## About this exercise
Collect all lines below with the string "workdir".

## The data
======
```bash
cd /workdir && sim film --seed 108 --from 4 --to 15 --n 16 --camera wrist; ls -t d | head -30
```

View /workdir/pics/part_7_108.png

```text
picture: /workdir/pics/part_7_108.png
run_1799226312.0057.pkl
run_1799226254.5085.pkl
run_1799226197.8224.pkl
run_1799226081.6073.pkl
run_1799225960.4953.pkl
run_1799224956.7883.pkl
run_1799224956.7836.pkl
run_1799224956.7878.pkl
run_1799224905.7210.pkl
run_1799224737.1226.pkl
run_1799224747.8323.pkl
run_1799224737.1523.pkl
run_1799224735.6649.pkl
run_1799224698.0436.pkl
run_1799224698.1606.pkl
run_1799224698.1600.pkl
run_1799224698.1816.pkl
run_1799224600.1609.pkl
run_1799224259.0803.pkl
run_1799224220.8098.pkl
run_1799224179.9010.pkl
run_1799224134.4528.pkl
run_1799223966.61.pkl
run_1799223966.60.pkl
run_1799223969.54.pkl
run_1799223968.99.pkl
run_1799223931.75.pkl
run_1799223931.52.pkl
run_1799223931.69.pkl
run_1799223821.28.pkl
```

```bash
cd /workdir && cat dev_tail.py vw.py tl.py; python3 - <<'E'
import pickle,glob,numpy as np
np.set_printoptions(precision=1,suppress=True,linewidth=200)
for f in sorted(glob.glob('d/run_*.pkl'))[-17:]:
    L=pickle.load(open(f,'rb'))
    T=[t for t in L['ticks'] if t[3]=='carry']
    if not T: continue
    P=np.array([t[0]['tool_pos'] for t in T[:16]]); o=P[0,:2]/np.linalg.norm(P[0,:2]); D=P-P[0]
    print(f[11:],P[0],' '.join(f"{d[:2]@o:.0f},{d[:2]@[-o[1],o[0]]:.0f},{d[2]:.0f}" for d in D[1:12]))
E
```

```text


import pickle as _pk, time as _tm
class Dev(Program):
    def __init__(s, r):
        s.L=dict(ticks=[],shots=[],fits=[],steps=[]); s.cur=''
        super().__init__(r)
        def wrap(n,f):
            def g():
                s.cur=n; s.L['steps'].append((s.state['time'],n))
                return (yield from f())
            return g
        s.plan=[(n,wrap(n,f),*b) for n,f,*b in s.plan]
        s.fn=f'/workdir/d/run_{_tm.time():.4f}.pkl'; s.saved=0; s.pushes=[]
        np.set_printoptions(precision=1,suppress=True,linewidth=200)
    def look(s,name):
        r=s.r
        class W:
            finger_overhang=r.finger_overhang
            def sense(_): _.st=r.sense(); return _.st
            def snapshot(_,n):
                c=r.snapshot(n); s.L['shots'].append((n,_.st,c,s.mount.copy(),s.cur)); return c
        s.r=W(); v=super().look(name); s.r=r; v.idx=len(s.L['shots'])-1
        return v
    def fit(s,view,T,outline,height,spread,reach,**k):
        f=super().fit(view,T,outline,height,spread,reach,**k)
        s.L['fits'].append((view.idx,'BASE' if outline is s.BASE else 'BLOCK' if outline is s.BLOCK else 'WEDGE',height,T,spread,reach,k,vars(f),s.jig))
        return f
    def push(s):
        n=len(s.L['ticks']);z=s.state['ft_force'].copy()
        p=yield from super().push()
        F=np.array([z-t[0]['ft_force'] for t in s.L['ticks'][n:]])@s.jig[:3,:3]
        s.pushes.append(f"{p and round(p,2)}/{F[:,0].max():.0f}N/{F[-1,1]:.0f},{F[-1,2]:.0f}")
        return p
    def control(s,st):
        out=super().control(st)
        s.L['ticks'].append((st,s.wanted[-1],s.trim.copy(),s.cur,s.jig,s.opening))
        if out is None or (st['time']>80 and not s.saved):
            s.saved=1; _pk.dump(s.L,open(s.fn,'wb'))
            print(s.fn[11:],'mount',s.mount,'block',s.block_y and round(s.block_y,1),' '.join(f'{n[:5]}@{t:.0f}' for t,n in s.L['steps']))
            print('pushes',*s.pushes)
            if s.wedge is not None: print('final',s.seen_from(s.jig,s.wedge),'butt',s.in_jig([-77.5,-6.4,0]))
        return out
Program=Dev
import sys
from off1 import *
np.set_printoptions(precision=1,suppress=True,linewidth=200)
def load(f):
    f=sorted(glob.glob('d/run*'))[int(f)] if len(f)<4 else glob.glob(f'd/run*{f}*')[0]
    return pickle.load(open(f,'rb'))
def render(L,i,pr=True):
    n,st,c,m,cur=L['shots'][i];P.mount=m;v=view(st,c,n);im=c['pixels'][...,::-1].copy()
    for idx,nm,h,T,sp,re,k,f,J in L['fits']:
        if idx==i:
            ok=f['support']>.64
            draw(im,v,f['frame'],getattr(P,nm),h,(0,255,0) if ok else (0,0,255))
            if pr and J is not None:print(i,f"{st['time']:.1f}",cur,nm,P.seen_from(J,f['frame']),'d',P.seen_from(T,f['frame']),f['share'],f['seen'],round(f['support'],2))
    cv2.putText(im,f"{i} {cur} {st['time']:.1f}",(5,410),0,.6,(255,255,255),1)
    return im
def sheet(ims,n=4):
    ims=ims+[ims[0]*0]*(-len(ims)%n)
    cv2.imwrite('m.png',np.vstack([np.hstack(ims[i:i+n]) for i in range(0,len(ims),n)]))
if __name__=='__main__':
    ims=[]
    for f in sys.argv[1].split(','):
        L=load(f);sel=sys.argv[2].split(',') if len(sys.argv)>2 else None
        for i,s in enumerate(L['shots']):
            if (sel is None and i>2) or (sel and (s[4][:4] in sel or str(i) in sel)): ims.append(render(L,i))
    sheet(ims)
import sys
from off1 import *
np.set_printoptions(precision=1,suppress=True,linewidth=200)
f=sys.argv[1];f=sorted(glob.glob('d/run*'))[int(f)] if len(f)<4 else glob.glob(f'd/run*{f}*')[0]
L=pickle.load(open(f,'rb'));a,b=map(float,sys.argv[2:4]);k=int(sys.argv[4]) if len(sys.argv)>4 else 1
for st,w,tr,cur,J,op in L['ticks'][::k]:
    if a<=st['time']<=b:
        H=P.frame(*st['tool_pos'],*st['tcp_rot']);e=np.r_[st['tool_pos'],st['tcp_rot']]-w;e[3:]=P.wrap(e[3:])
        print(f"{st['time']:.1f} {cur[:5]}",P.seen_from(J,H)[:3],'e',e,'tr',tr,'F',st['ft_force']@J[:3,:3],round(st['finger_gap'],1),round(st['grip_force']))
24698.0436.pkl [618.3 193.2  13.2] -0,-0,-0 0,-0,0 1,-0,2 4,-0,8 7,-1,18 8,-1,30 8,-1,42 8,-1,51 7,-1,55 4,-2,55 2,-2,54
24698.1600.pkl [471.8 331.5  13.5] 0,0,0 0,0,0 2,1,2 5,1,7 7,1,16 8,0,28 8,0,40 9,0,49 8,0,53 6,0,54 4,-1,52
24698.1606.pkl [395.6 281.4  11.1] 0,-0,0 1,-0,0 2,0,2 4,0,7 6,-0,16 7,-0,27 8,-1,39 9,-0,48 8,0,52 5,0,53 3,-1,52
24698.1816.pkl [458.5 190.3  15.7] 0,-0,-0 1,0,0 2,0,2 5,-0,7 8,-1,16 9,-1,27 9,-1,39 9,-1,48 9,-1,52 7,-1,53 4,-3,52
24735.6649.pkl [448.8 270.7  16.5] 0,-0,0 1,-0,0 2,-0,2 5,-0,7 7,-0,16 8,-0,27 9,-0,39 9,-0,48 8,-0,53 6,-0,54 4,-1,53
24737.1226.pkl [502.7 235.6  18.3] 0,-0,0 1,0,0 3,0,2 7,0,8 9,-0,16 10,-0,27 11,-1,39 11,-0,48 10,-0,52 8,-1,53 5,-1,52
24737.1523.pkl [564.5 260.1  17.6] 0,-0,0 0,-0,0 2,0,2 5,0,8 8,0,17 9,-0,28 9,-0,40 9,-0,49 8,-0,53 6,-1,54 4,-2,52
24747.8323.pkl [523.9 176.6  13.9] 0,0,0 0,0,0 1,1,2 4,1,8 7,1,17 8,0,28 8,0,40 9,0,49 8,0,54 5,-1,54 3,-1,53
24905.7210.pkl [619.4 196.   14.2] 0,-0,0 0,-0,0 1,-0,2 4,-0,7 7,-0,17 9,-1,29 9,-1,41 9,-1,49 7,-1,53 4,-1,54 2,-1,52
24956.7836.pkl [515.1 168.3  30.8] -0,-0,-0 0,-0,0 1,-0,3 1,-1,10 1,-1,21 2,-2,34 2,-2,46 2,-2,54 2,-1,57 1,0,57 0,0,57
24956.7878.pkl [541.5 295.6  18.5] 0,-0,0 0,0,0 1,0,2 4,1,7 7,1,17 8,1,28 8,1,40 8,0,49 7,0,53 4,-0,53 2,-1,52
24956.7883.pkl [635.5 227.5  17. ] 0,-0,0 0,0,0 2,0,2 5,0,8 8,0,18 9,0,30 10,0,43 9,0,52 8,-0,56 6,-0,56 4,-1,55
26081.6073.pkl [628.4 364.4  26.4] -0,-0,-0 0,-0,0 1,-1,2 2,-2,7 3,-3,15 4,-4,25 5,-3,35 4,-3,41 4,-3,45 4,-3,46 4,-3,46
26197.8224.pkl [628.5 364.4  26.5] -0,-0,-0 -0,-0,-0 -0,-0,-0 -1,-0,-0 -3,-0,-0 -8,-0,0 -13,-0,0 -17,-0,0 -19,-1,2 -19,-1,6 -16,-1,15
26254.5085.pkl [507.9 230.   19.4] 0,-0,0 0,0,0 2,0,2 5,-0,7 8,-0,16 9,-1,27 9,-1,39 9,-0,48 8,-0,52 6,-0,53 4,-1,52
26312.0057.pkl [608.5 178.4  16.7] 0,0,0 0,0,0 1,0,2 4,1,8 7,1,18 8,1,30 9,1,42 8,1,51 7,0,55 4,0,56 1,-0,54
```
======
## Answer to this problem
cd /workdir && sim film --seed 108 --from 4 --to 15 --n 16 --camera wrist; ls -t d | head -30
View /workdir/pics/part_7_108.png
picture: /workdir/pics/part_7_108.png
cd /workdir && cat dev_tail.py vw.py tl.py; python3 - <<'E'
        s.fn=f'/workdir/d/run_{_tm.time():.4f}.pkl'; s.saved=0; s.pushes=[]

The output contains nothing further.